Warga ras beruang yang lalu-lalang pun tidak benar-benar terlihat seperti penampakan beruang pada umumnya. Semua tampilan adalah mirip dengan penampilan manusia biasa, namun yang membedakannya adalah rata-rata ras ini berbadan tinggi gempal, dan kaum laki-laki yang memiliki bulu rambut lebat di sekitar kumis dan jenggot mereka.
Memang keajaiban di dalam Realm Magical Beast itu adalah, semua mahluk itu dapat mengambil rupa seperti manusia tanpa perlu mahluk ajaib itu memiliki kultivasi menembus ranah Kaisar 6.
Seringkali ada yang melirik atau menatap lama ke arah Sima Yong dan Mismaya dengan tidak menyembunyikan rasa heran nya. Peri kecil seperti Mismaya telah sering mereka jumpai, baik itu di dalam Kota Boneka Roti atau di Hutan Mistis. Namun keberadaan Sima Yong adalah suatu penampakan yang langka di dalam hutan itu.
"Manusia?"
"Tidak, dia seorang Elf. Jelas-jelas rambut indahnya sudah jelas memberi tahu bahwa pria tampan itu adalah ras Elf" suara diantara perempuan-perempuan ras Beruang yang berbicara keras-keras dan tidak merasa bahwa menggunjing seseorang apalagi di depan nya langsung adalah hal yang tidak pantas.
Tentu saja Sima Yong merasa jengah. Apalagi ketika anak-anak kecil berbadan gendut kepala botak yang berkelompok mengikuti kemana pun dia pergi. Mereka tak habis-habisnya mengikuti dia dengan menyanyikan satu pantun unik.
Kakak berbaju kelabu berjalan di Kota Bonek Roti
Gadis peri bersayap cantik, diam-diam melirik
Apakah yang di cari si jantung hati
Ow- ow tentu saja si nona dalam hati terkikik
Pantun dengan nada jenaka itu di ulang-ulang anak anak gendut berkepala plontos. Lalu tanpa di sadari, diam-diam pipi Mismaya memerah seperti warna dadu (dadu adalah kosa kata lain untuk memberi arti warna pipi yang memerah seperti warna merah muda).

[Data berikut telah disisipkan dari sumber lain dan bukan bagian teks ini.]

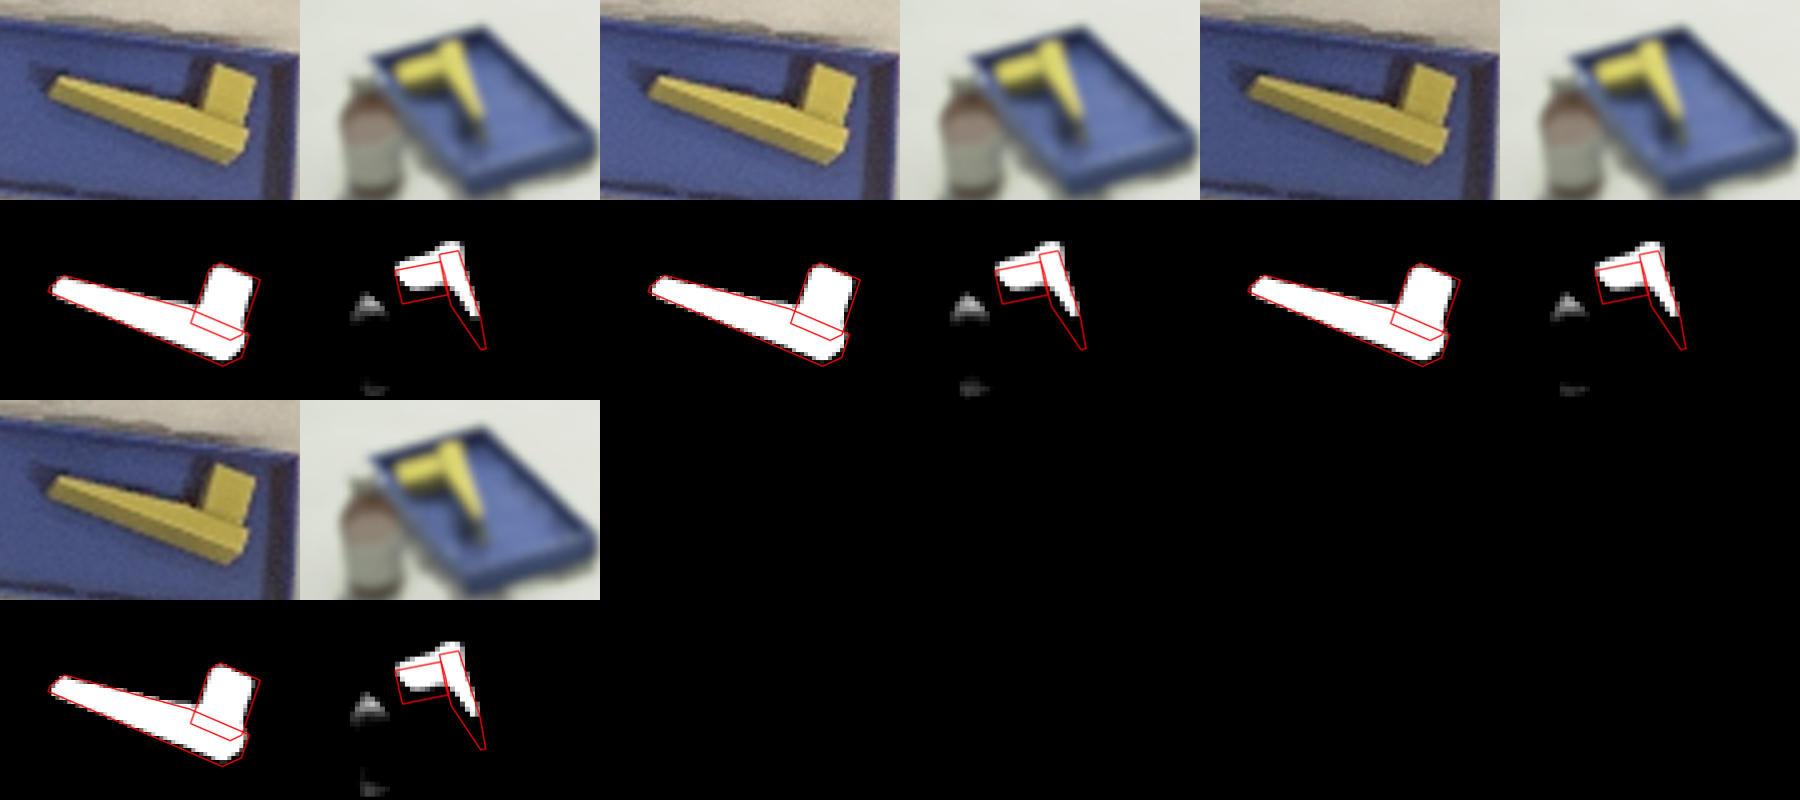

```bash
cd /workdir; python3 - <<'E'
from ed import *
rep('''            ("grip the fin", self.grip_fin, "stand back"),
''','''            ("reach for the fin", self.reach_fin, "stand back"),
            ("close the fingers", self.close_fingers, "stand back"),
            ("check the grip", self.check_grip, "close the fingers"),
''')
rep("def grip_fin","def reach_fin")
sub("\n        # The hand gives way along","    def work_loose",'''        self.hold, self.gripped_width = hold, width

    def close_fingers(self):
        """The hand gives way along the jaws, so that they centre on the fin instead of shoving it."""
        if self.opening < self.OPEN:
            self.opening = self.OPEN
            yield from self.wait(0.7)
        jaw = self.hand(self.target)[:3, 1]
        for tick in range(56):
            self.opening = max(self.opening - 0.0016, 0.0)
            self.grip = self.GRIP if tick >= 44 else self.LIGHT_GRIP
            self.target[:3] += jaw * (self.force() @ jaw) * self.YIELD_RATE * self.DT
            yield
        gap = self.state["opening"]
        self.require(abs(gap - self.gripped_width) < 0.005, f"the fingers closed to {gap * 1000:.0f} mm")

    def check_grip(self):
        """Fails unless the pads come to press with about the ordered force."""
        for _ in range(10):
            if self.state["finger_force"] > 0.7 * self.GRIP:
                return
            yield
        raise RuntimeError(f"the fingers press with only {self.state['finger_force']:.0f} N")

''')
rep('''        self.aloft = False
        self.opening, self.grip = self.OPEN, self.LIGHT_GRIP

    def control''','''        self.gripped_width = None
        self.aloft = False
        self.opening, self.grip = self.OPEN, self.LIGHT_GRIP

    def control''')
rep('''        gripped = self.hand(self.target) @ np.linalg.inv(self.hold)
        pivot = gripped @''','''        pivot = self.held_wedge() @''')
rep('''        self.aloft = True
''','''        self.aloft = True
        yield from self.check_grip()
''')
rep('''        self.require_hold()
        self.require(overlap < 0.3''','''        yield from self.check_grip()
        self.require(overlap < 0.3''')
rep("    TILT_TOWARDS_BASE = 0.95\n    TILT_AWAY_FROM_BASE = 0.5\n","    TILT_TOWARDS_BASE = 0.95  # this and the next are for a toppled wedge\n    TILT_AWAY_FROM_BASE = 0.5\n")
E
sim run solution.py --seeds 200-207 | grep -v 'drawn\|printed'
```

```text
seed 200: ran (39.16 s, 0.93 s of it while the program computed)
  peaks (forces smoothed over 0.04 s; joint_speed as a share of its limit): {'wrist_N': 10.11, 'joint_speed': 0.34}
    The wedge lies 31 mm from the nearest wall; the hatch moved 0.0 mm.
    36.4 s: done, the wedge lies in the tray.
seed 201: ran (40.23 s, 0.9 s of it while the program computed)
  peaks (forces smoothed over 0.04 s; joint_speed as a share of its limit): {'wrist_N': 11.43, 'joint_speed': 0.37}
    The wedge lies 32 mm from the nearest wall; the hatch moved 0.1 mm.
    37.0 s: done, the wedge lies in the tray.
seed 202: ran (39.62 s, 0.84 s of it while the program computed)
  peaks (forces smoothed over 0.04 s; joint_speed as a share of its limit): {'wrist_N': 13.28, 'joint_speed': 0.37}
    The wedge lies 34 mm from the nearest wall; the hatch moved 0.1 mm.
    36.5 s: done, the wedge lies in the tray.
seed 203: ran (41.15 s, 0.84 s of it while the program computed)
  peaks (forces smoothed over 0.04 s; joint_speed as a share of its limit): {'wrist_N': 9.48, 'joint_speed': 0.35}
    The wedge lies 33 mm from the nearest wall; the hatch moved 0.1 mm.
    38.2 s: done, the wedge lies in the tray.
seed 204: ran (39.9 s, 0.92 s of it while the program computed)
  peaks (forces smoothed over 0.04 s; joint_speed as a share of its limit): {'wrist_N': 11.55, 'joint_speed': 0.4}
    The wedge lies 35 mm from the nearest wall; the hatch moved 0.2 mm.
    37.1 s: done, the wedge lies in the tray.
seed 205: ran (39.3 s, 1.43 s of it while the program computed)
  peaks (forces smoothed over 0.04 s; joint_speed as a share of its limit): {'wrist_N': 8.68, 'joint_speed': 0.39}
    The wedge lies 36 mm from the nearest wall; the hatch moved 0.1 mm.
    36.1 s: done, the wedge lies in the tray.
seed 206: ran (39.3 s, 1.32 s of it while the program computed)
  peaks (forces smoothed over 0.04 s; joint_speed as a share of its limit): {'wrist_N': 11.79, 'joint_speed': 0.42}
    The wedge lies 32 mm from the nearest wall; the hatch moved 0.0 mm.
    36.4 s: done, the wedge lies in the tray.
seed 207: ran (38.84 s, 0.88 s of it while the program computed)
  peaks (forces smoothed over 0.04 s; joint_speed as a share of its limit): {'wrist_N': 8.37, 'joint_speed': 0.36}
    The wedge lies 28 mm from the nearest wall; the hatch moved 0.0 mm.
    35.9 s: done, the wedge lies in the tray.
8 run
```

Dengan sedikit kesal karena pantun jenaka itu, Mismaya melangkah cepat-cepat guna menghindari anak-anak ras beruang yang iseng itu. Meskipun peri kecil menjafa jarak antara seorang pelayan dengan tuan muda nya, namun tak dapat dia pungkiri, tuan muda itu adalah seorang pria yang memesona.
"Aduh !"
Mismaya menjerit dan terperosok kedalam satu lubang parit di depan Toko yang diatas nya tertulis
"Toko Kakek Sendok Madu. Menjual segala keperluan sehari-hari"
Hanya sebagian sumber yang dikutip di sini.